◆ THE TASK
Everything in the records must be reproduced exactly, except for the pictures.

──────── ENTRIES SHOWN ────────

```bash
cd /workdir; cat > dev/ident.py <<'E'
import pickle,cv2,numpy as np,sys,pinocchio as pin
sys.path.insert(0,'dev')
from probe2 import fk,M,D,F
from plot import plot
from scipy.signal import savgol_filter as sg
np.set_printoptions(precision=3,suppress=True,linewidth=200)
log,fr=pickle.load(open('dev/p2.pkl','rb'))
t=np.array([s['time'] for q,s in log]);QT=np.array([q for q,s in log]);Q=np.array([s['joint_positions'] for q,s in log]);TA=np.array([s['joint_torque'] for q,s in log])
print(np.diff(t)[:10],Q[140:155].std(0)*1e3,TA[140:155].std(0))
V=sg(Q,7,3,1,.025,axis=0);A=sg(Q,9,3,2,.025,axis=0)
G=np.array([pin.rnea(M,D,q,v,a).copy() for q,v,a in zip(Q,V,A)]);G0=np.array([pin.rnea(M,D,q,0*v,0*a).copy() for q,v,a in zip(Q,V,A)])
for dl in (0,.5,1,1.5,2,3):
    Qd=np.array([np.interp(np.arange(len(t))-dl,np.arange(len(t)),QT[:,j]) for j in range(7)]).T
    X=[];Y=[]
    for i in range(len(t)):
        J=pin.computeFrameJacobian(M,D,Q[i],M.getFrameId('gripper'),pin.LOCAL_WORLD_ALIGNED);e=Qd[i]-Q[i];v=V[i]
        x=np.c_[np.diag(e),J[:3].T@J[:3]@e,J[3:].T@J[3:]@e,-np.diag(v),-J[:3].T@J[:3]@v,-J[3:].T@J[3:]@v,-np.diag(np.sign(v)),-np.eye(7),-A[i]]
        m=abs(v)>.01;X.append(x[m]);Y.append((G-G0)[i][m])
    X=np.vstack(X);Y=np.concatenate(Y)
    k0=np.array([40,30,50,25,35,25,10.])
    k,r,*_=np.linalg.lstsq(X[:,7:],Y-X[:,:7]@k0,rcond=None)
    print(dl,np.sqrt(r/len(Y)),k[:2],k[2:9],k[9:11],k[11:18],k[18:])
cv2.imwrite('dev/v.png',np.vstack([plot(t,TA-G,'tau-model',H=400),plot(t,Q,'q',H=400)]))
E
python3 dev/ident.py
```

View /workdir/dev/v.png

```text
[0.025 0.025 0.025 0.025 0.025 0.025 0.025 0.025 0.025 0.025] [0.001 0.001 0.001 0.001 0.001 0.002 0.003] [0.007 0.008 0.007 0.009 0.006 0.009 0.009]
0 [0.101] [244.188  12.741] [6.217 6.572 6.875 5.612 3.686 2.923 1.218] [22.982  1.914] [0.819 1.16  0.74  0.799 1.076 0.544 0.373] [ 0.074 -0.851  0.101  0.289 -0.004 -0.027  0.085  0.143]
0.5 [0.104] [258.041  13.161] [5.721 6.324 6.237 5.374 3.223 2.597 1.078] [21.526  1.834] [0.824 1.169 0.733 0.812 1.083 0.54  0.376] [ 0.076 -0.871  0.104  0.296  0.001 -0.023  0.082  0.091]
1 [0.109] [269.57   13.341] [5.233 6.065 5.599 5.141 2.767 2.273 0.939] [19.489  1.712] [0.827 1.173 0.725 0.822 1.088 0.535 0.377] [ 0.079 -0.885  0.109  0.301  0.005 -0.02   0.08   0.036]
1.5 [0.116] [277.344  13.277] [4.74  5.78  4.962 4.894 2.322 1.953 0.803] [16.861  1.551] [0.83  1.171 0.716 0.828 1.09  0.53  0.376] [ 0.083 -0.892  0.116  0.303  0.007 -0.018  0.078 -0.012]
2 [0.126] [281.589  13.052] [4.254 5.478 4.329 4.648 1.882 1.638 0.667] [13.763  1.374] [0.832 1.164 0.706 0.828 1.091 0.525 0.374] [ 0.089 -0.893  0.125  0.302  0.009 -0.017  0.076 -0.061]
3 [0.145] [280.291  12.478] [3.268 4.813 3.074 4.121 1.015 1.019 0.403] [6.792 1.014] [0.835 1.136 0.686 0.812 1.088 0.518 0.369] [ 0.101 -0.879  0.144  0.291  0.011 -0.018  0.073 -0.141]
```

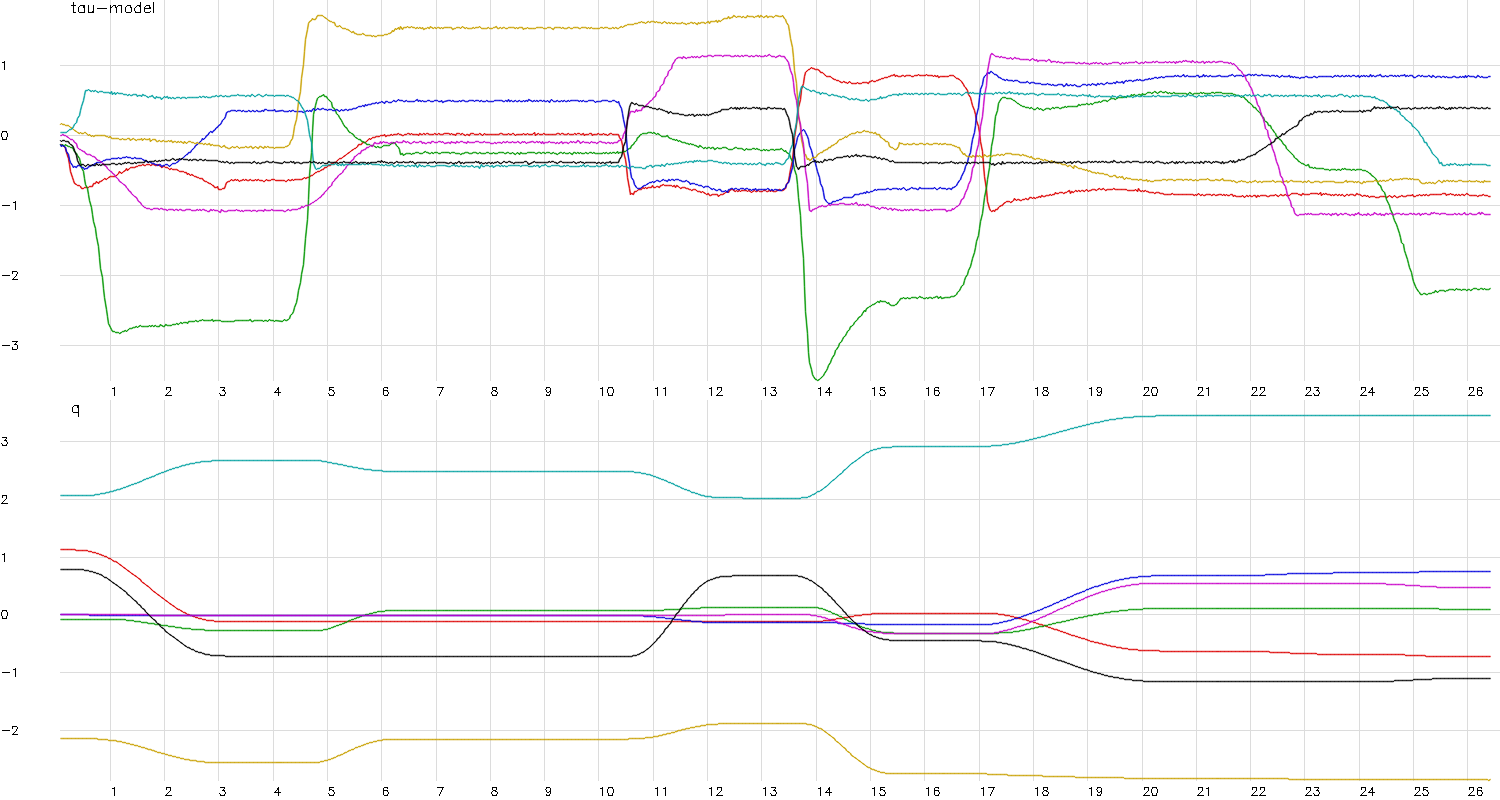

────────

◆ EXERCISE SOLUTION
```bash
cd /workdir; cat > dev/ident.py <<'E'
import pickle,cv2,numpy as np,sys,pinocchio as pin
sys.path.insert(0,'dev')
from probe2 import fk,M,D,F
from plot import plot
from scipy.signal import savgol_filter as sg
np.set_printoptions(precision=3,suppress=True,linewidth=200)
log,fr=pickle.load(open('dev/p2.pkl','rb'))
t=np.array([s['time'] for q,s in log]);QT=np.array([q for q,s in log]);Q=np.array([s['joint_positions'] for q,s in log]);TA=np.array([s['joint_torque'] for q,s in log])
print(np.diff(t)[:10],Q[140:155].std(0)*1e3,TA[140:155].std(0))
V=sg(Q,7,3,1,.025,axis=0);A=sg(Q,9,3,2,.025,axis=0)
G=np.array([pin.rnea(M,D,q,v,a).copy() for q,v,a in zip(Q,V,A)]);G0=np.array([pin.rnea(M,D,q,0*v,0*a).copy() for q,v,a in zip(Q,V,A)])
for dl in (0,.5,1,1.5,2,3):
    Qd=np.array([np.interp(np.arange(len(t))-dl,np.arange(len(t)),QT[:,j]) for j in range(7)]).T
    X=[];Y=[]
    for i in range(len(t)):
        J=pin.computeFrameJacobian(M,D,Q[i],M.getFrameId('gripper'),pin.LOCAL_WORLD_ALIGNED);e=Qd[i]-Q[i];v=V[i]
        x=np.c_[np.diag(e),J[:3].T@J[:3]@e,J[3:].T@J[3:]@e,-np.diag(v),-J[:3].T@J[:3]@v,-J[3:].T@J[3:]@v,-np.diag(np.sign(v)),-np.eye(7),-A[i]]
        m=abs(v)>.01;X.append(x[m]);Y.append((G-G0)[i][m])
    X=np.vstack(X);Y=np.concatenate(Y)
    k0=np.array([40,30,50,25,35,25,10.])
    k,r,*_=np.linalg.lstsq(X[:,7:],Y-X[:,:7]@k0,rcond=None)
    print(dl,np.sqrt(r/len(Y)),k[:2],k[2:9],k[9:11],k[11:18],k[18:])
cv2.imwrite('dev/v.png',np.vstack([plot(t,TA-G,'tau-model',H=400),plot(t,Q,'q',H=400)]))
E
python3 dev/ident.py
```

View /workdir/dev/v.png

```text
[0.025 0.025 0.025 0.025 0.025 0.025 0.025 0.025 0.025 0.025] [0.001 0.001 0.001 0.001 0.001 0.002 0.003] [0.007 0.008 0.007 0.009 0.006 0.009 0.009]
0 [0.101] [244.188  12.741] [6.217 6.572 6.875 5.612 3.686 2.923 1.218] [22.982  1.914] [0.819 1.16  0.74  0.799 1.076 0.544 0.373] [ 0.074 -0.851  0.101  0.289 -0.004 -0.027  0.085  0.143]
0.5 [0.104] [258.041  13.161] [5.721 6.324 6.237 5.374 3.223 2.597 1.078] [21.526  1.834] [0.824 1.169 0.733 0.812 1.083 0.54  0.376] [ 0.076 -0.871  0.104  0.296  0.001 -0.023  0.082  0.091]
1 [0.109] [269.57   13.341] [5.233 6.065 5.599 5.141 2.767 2.273 0.939] [19.489  1.712] [0.827 1.173 0.725 0.822 1.088 0.535 0.377] [ 0.079 -0.885  0.109  0.301  0.005 -0.02   0.08   0.036]
1.5 [0.116] [277.344  13.277] [4.74  5.78  4.962 4.894 2.322 1.953 0.803] [16.861  1.551] [0.83  1.171 0.716 0.828 1.09  0.53  0.376] [ 0.083 -0.892  0.116  0.303  0.007 -0.018  0.078 -0.012]
2 [0.126] [281.589  13.052] [4.254 5.478 4.329 4.648 1.882 1.638 0.667] [13.763  1.374] [0.832 1.164 0.706 0.828 1.091 0.525 0.374] [ 0.089 -0.893  0.125  0.302  0.009 -0.017  0.076 -0.061]
3 [0.145] [280.291  12.478] [3.268 4.813 3.074 4.121 1.015 1.019 0.403] [6.792 1.014] [0.835 1.136 0.686 0.812 1.088 0.518 0.369] [ 0.101 -0.879  0.144  0.291  0.011 -0.018  0.073 -0.141]
```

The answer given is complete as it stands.